БАСИЛАШВИЛИ. Во-первых, то, что он почти не имеет отношения к интригам своей тетки. Он только знает, что его хотят женить на Купавиной и ничего против этого не имеет. Про подлоги не знает ничего.

ТОВСТОНОГОВ. Вы ничего не знали про мнимый долг Купавина Мурзавецкому. А для Аполлона, который верит, что его отцу старик Купавин действительно был должен, это и есть основание для активного стремления к женить­бе.

БАСИЛАШВИЛИ. И я его провоцирую, чтобы узнать больше — подавайте в суд, коль вас так обманули. ТОВСТОНОГОВ. Верно. Вы знали, что есть фальшивый вексель, что Мурзавецкая выманила с помощью подложно­го письма тысячу рублей у Купавиной, но вы не знали, что есть какой-то огромный долг в двадцать пять тысяч старика Купавина Мурзавецким. Это тот случай, когда мы все знаем, а персонаж узнает на наших глазах БАСИЛАШВИЛИ. Долг выдуманный — это мне ясно. Я его расспрашиваю специально, чтобы побольше выве­дать.

ТОВСТОНОГОВ. А предлог — просьба Купавиной мирно выпроводить подвыпившего Мурзавецкого из усадьбы. Это оказалось не так просто, у Аполлона проснулось самолюбие. Это не так просто — выгнать из дома. Задета «офицерская честь», которой он в самом-то деле давно лишился, его уже выгоняли из полка. БАСИЛАШВИЛИ. Там пустяки, какой-нибудь карточный долг.

Э. ПОПОВА. Нет. Мурзавецкая говорит ему: «Лучше бы ты в карты проигрался».

ТОВСТОНОГОВ. Он на чем-то стыдном попался. БОГАЧЕВ.    Одно дело большой проигрыш, а тут по мелочи — там рубль, там трешка.

ТОВСТОНОГОВ. А по-моему, он просто совершил мелкое воровство — взял из кармана какую-то мелочь — и попал-387


ся на месте преступления. Он играет словами «честь офицера», «слово дворянина», а поступок был очень мелкий и стыдный, он опозорил честь полка. Аполлон даже в пьяном виде пытается соблюдать внешнее достоинство, но сквозь пьяные пары прорывается сознание пережитого позора, а теперь это повторяется — опять гонят. БОГАЧЕВ. Я думаю, что у ворот дома Купавиной его самолюбие особенно увеличивается.

ТОВСТОНОГОВ. Ему самолюбие вообще свойственно. Недаром он продолжает носить офицерскую форму, на которую формально уже не имеет прав. Будто все в пол­ном ажуре. А как он относится к Лыняеву? В этой сцене и вообще?

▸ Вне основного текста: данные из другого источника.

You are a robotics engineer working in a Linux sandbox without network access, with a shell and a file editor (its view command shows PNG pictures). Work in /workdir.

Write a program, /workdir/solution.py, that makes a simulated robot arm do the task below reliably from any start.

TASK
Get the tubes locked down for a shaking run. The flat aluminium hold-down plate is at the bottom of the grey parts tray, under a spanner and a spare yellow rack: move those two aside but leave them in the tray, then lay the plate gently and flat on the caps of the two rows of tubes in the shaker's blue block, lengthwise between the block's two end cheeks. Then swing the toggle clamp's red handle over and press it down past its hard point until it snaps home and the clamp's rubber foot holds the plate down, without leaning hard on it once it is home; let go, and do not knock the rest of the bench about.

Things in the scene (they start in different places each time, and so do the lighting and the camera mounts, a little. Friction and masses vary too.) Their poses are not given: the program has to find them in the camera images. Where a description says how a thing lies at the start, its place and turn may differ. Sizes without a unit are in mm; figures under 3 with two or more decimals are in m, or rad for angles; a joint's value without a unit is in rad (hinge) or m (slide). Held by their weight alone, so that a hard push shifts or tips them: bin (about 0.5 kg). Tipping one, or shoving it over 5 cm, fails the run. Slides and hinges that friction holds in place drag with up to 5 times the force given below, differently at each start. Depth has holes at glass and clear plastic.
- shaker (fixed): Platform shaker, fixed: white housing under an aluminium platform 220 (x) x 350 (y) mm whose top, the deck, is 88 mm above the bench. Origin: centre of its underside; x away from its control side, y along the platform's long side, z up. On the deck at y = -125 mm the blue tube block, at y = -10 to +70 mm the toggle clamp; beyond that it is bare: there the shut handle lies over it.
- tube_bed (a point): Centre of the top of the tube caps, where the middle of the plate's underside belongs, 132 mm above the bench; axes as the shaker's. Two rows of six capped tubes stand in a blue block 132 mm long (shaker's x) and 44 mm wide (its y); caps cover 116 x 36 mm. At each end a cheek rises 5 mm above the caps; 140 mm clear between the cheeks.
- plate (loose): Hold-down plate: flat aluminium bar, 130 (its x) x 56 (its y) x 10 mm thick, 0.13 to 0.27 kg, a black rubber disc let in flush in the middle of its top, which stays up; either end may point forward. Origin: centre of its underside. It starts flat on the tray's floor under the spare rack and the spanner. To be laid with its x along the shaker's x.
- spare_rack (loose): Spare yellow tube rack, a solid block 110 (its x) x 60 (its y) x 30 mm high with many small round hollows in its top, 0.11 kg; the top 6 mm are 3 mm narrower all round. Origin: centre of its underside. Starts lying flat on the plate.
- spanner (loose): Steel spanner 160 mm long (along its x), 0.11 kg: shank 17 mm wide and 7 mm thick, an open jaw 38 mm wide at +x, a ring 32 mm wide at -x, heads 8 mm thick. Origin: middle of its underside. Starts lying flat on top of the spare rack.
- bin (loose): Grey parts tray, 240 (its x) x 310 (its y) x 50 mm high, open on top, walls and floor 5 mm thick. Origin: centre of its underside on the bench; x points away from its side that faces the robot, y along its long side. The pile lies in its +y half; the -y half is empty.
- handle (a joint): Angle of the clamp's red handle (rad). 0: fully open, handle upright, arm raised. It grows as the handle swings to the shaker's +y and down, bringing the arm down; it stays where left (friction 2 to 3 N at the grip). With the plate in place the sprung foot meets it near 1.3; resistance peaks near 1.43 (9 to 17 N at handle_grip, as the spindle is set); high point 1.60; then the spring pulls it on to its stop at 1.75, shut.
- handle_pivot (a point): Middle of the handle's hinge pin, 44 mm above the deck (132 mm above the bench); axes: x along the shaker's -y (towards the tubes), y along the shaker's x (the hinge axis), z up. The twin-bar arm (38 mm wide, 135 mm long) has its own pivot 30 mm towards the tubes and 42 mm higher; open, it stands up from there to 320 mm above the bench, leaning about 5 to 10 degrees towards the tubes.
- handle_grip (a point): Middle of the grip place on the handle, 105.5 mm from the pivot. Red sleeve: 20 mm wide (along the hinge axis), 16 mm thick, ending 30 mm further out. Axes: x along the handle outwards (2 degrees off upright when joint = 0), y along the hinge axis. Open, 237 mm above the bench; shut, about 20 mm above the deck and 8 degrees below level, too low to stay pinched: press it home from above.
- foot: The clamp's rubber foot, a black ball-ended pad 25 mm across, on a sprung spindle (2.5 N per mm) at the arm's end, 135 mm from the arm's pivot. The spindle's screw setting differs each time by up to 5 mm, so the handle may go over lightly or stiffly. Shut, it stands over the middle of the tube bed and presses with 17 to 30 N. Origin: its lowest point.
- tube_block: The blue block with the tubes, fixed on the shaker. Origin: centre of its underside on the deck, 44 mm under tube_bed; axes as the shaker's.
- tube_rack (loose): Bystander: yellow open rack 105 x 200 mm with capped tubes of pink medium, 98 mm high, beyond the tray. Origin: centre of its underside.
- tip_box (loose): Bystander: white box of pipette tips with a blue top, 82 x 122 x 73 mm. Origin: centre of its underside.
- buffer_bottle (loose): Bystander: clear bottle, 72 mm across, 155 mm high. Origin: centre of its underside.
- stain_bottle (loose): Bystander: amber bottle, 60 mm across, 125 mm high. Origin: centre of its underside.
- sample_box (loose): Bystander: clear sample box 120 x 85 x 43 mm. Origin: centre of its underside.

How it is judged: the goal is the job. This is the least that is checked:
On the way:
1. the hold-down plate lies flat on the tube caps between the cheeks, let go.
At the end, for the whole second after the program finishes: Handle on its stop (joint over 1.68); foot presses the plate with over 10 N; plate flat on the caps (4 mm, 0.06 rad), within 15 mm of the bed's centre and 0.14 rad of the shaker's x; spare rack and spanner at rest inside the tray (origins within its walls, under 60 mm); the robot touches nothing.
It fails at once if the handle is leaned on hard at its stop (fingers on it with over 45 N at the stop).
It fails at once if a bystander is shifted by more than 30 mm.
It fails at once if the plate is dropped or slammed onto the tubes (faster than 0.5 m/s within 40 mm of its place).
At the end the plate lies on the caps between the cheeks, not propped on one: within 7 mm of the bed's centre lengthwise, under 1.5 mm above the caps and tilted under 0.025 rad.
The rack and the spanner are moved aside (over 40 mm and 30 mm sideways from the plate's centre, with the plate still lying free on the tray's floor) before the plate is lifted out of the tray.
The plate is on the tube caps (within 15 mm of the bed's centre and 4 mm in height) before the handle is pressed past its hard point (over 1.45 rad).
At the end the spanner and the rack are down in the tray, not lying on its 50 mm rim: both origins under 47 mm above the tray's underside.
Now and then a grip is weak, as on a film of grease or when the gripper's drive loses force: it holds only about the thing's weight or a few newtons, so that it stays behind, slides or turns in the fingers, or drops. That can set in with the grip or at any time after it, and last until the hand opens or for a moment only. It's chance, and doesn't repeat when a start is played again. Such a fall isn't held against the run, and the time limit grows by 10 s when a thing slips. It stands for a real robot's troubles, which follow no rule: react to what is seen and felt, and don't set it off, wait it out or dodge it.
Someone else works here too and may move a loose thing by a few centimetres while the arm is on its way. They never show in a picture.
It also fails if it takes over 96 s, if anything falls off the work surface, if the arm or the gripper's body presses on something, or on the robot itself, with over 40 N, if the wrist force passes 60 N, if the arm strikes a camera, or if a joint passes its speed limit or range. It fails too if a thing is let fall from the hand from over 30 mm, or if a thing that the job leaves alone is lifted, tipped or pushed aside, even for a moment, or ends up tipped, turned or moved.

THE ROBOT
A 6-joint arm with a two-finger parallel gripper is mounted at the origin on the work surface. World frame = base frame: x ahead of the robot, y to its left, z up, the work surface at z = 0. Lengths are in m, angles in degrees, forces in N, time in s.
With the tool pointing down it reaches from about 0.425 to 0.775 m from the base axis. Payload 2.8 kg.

БОГАЧЕВ. Он у Лыняева часто занимает деньги. Они встречаются в городе, в кабачке.

ТОВСТОНОГОВ. Все дело в том, что Мурзавецкий посе­щает такие места, в которые порядочный человек не позволит себе зайти. «Разориха» — символ деревенского вертепа. Лыняев там бывать не может. Аполлон подкарау­ливает Лыняева в городе, «одалживает» у него деньги, но в трактир ходит без него. Пьет он с людьми, которых Лыняев считает подонками.

БОГАЧЕВ. Я думал, что это нечто вроде охотничьего домика.

ТОВСТОНОГОВ. Нет.

БАСИЛАШВИЛИ. Лыняев не пьет с мужиками. ТОВСТОНОГОВ. А Мурзавецкий пьет и черт знает что там происходит. Но давайте вернемся к сцене. БАСИЛАШВИЛИ. Лыняев шантажирует Аполлона с самого   начала.

ТОВСТОНОГОВ. Лыняеву как-то неудобно, это не в его характере — быть агрессивным, кого-то выгонять. Пьяный человек неуправляем и Лыняев должен выпроводить его осторожно, надо максимально снять агрессивность. Задача для Лыняева очень сложная — не обидеть, вывести из сада и узнать про «долг».

БОГАЧЕВ. Аполлон все время говорит — «не пойду». Это возмущение?

ТОВСТОНОГОВ. Он понимает, что его могут взять за шиворот и вышвырнуть, но принимает вид невинно оскорбленного достоинства.

БОГАЧЕВ. Лыняев для него вообще-то хороший человек. ТОВСТОНОГОВ. Но в данном случае...

388


БОГАЧЕВ. Да, здесь он меня не понимает, он явно на стороне Купавиной. Так пусть он будет свидетелем моей угрозы мести.

ТОВСТОНОГОВ. Надо учесть, что степень опьянения у него очень высокая — двоится в глазах, Анфусу принял за Купавину, объяснился ей в любви. А тут вдруг появляется человек, который его выгоняет. Надо разобраться, кто он такой вообще. Что-то знакомое, но не более того, а не то что «хороший Лыняев или плохой». Знакомый тембр го­лоса.

БОГАЧЕВ. Вначале он больше всего злится на Купави-ну — он ее видел, она здесь была и все подстроила. ТОВСТОНОГОВ. Вы убеждены, что она нарочно подсуну­ла вам вместо себя Анфусу. Это заговор. У него та стадия самочувствия пьяного человека, когда он становит­ся крайне подозрительным. Вокруг — сплошные заговоры. БОГАЧЕВ. Я к ней со всей душой, а она надо мной надсмеялась.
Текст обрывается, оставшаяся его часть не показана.